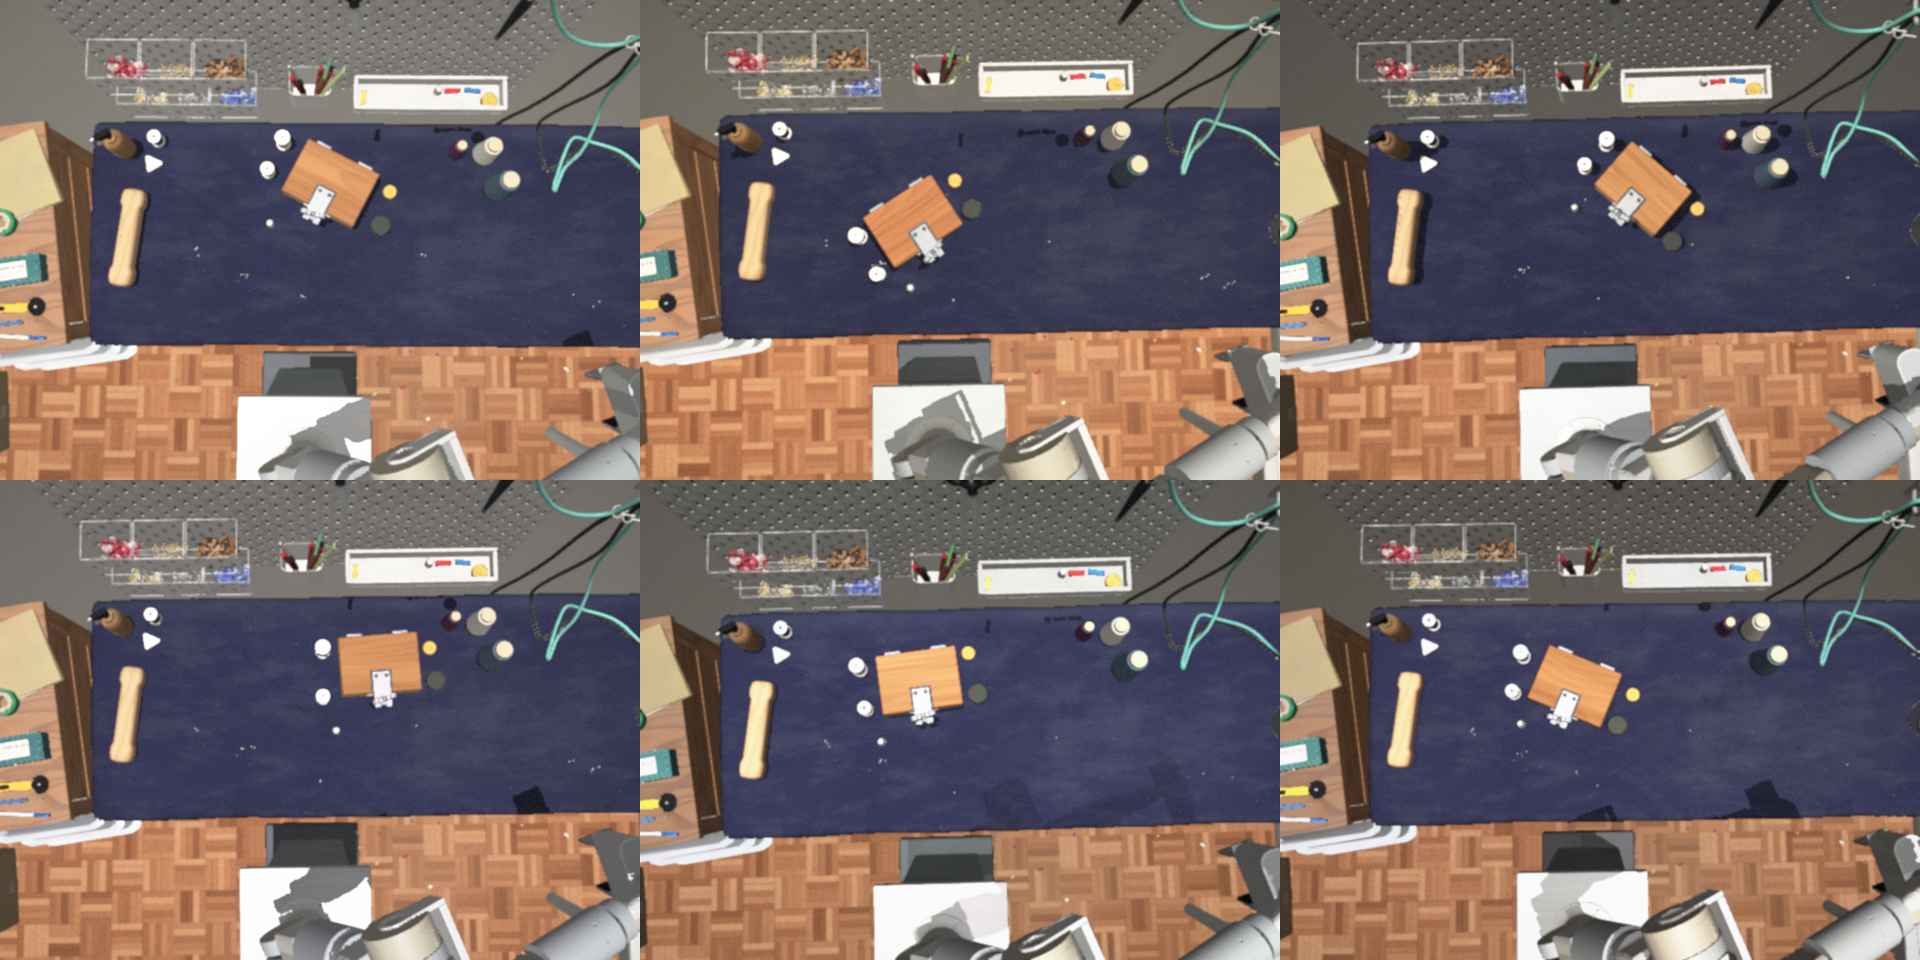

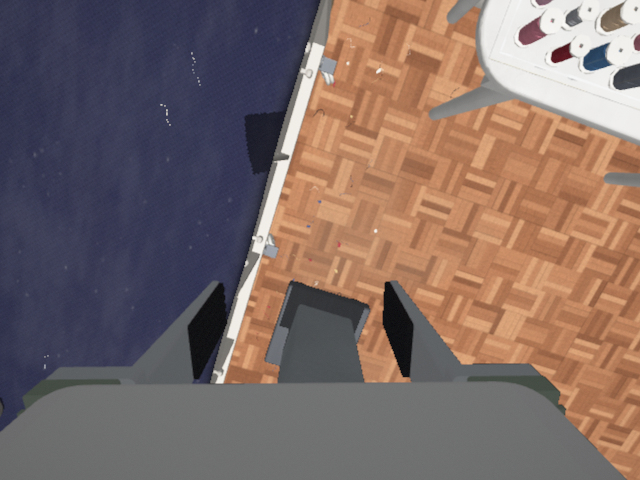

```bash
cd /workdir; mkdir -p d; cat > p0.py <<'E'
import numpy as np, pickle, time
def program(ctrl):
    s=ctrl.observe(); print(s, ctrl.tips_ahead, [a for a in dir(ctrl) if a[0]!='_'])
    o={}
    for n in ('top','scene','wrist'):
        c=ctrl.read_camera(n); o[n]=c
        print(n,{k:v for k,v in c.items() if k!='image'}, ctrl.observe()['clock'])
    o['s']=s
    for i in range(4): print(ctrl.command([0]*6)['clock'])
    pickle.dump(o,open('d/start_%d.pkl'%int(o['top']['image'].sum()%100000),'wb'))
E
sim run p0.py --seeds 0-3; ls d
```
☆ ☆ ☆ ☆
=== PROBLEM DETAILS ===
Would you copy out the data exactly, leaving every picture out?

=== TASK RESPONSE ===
```bash
cd /workdir; mkdir -p d; cat > p0.py <<'E'
import numpy as np, pickle, time
def program(ctrl):
    s=ctrl.observe(); print(s, ctrl.tips_ahead, [a for a in dir(ctrl) if a[0]!='_'])
    o={}
    for n in ('top','scene','wrist'):
        c=ctrl.read_camera(n); o[n]=c
        print(n,{k:v for k,v in c.items() if k!='image'}, ctrl.observe()['clock'])
    o['s']=s
    for i in range(4): print(ctrl.command([0]*6)['clock'])
    pickle.dump(o,open('d/start_%d.pkl'%int(o['top']['image'].sum()%100000),'wb'))
E
sim run p0.py --seeds 0-3; ls d
```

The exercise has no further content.